Теперь Франциск переключился на Ломбардию. В октябре 1523 года 18-тысячная французская армия под командованием Гийома Гуфье де Бониве двинулась через Пьемонт к Новаре, где соединилась с войском швейцарских наёмников примерно такого же размера. Просперо Колонна, у которого было всего 9 тысяч человек, отступил в Милан. Однако Гуфье де Бониве переоценил размер имперской армии, и вместо атаки города расположился на зимние квартиры. К 28 декабря, когда умершего Колонну заменил на его посту Шарль де Ланнуа, имперцы сумели собрать ещё 15 тысяч ландскнехтов и большое войско под командованием де Бурбона, а многие швейцарцы покинули французскую армию, и Гуфье де Бониве начал отступление. Поражение французов в сражении на реке Сезия, где погиб командовавший арьергардом Баярд, продемонстрировало превосходство групп аркебузеров над более традиционными войсками; французская армия отступила через Альпы в беспорядке.

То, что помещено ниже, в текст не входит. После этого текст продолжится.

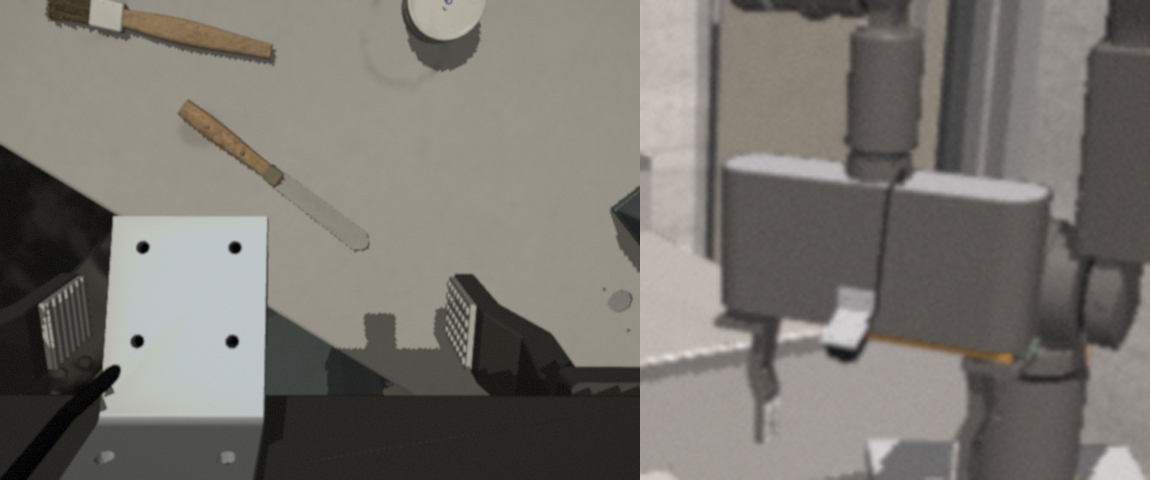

Фернандо д’Авалос и Карл III де Бурбон, имея под командованием около 11 тысяч человек, пересекли Альпы и в начале июля вторглись в Прованс. Пройдя без сопротивления через большинство мелких населённых пунктов, Бурбон 9 августа вошёл в столицу провинции — город Экс-ан-Прованс — и провозгласил себя «графом Провансским», признав ленную зависимость от Генриха VIII в обмен на поддержку последним борьбы против Франциска. В середине августа де Бурбон и д’Авалос осадили Марсель — последнюю крепость Прованса, остававшуюся во французских руках. Однако атака на город провалилась, и когда в конце сентября в Авиньон прибыла французская армия, которую вёл лично Франциск I — им пришлось отступить в Италию.

Павия

В середине октября 1524 года французская 40-тысячная армия, которой командовал лично Франциск I, перешла через Альпы и двинулась к Милану. Де Бурбон и д’Авалос, чьи войска ещё не пришли в себя после кампании в Провансе, не могли оказать серьёзного сопротивления, но и французской армии, двигавшейся несколькими колоннами, не удалось навязать сражения основной массе имперских войск. 26 октября Шарль де Ланнуа, у которого было 16 тысяч человек, узнав, что к Милану приближается 33-тысячная французская армия, решил, что он не сможет удержать город, и отступил в Лоди. Вступив в Милан и назначив Луи де ла Тремуйля губернатором, Франциск (под влиянием Гуфье де Бониве и вопреки советам других старших командиров, предпочитавших более энергичное преследование отступавшего де Ланноя) двинулся к Павии, где остался Антонио де Лейва с имперским гарнизоном достаточно большого размера.

Основная масса французских войск прибыла к Павии в конце октября. 2 ноября Анн де Монморанси перешёл реку Тичино и блокировал город с юга, завершив окружение. Внутри городских стен находилось 9 тысяч солдат — в основном наёмники, которым де Лейва мог платить лишь за счёт переплавки церковной утвари. В результате артиллерийской бомбардировке осаждающим удалось к середине ноября сделать несколько проломов в городских стенах. 21 ноября французы попытались ворваться в город через два из них, но были отбиты с большими потерями. Наступила дождливая погода, у французов стал заканчиваться порох, и они решили подождать, пока осаждённые не начнут умирать с голоду.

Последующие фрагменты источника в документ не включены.